Thoughts from Iraj Toutounchian’s Islamic Money & Banking, Integrating Money in Capital Theory
This is a contract under which one party, the Jaa’el or bank, undertakes to pay a specified amount of money, the Jo’ol, to the other party, the Amel or contractor, for rendering a service specified in the terms of the contract. Either party may opt to rescind the contract so long as the stipulated action under it has not been taken. A bank may enter a Jo’aalah agreement either as an Amel or as a Jaa’el, as necessary. In general, the right of the Amel to transfer part of the known activity to a third party under a secondary Jo’aalah, with the agreement of the other party, is reserved.
Responsibility for the preparations and purchase of materials, tools, equipment, performing a service and other essentials for carrying out the Jo’aalah may fall to either party, depending on the terms of the agreement. If the Amel accepts this responsibility, he should, at the outset, submit an estimate of all the operational costs for the Jo’ol to the Jaa’el.

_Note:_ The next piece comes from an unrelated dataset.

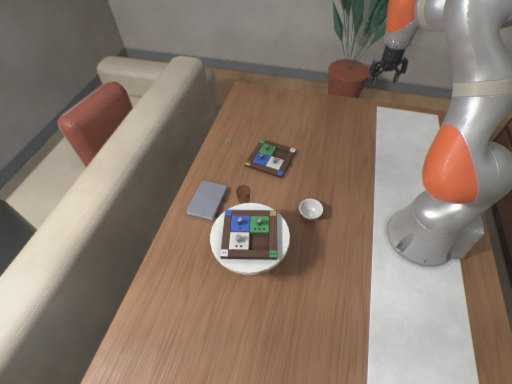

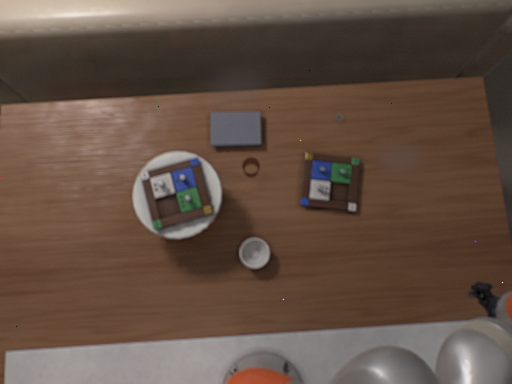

The Jo’ol may be repaid either in lump sum or at intervals, in equal or unequal installments, at fixed maturity or maturities. Whenever the bank acts as an Amel, it is essential to obtain sufficient security from the Jaa’el to be assured of the fulfillment of commitments made; if necessary, arrangements should also be made to insure the property involved. (This is sooo interesting, isn’t it? Let’s thank Dr. Iraj Toutounchian for allowing me to share all of this information with you).